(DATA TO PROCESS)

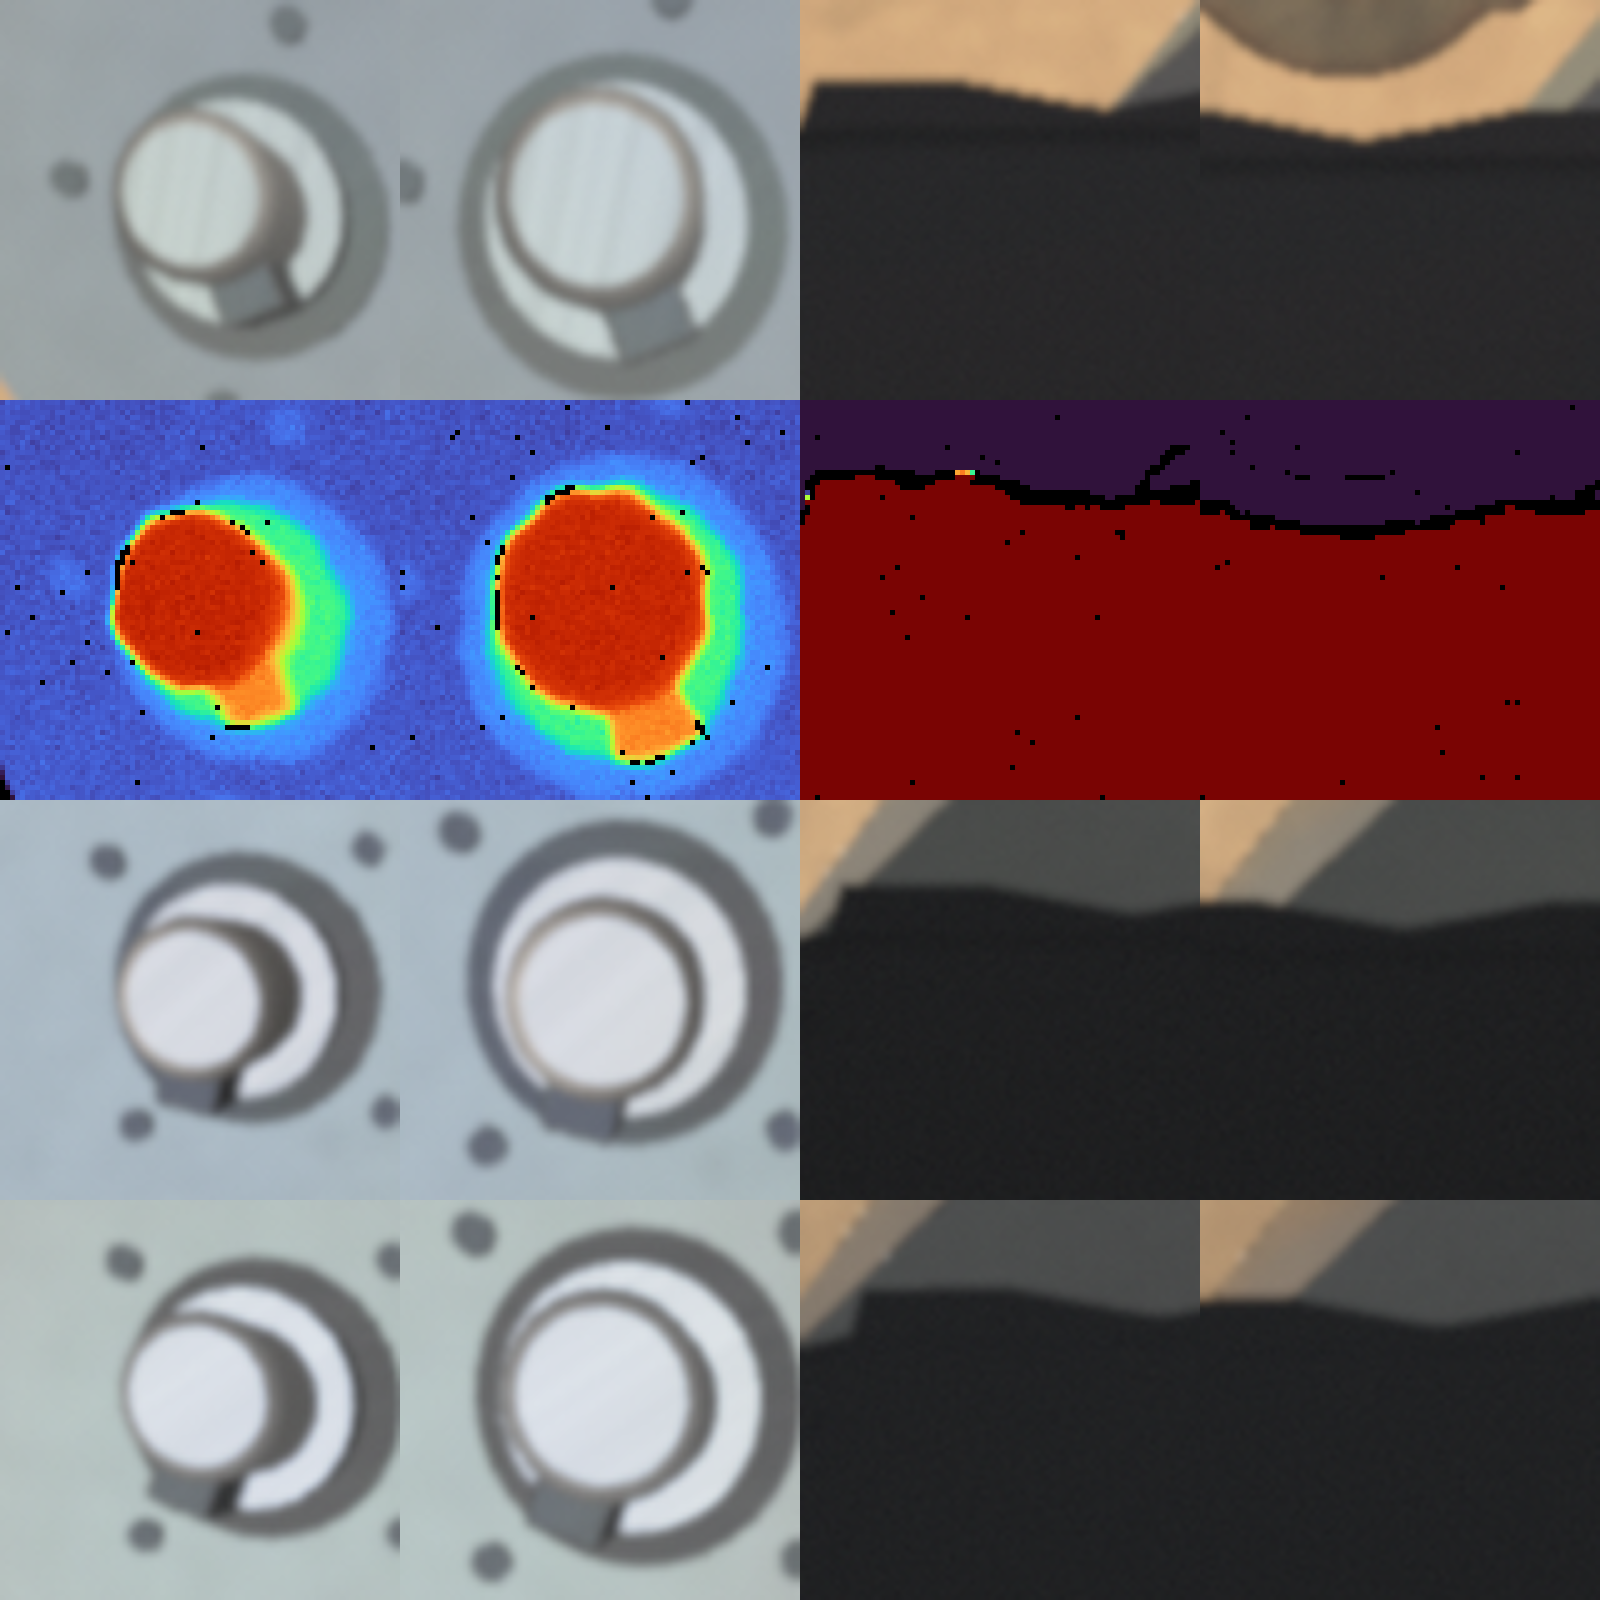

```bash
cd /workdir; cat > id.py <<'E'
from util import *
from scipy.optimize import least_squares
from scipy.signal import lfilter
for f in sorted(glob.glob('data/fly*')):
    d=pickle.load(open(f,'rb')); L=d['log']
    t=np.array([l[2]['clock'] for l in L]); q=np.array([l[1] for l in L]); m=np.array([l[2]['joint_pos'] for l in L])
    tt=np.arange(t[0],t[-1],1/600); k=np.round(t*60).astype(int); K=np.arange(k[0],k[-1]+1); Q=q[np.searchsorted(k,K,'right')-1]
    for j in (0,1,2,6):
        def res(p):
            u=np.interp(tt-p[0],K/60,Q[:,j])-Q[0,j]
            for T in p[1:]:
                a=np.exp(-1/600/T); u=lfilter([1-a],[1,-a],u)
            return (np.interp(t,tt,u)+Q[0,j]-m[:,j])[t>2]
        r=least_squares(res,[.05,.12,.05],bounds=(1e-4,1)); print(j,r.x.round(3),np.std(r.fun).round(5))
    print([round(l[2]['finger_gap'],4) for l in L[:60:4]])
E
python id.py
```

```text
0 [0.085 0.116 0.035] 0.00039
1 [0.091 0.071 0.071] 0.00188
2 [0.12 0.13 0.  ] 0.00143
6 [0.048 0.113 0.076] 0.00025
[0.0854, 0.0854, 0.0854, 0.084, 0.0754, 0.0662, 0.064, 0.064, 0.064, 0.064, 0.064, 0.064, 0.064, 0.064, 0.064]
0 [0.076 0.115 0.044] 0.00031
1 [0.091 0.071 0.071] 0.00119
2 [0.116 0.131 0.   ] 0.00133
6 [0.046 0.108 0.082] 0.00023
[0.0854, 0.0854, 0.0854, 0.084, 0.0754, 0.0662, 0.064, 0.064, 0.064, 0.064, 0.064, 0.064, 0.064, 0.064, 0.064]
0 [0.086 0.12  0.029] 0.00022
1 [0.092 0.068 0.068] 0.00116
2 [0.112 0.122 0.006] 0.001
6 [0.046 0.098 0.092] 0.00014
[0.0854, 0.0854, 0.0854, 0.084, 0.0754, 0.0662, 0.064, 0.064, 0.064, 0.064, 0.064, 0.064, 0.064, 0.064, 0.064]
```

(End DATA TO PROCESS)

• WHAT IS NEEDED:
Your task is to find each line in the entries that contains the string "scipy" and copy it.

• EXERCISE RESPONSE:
from scipy.optimize import least_squares
from scipy.signal import lfilter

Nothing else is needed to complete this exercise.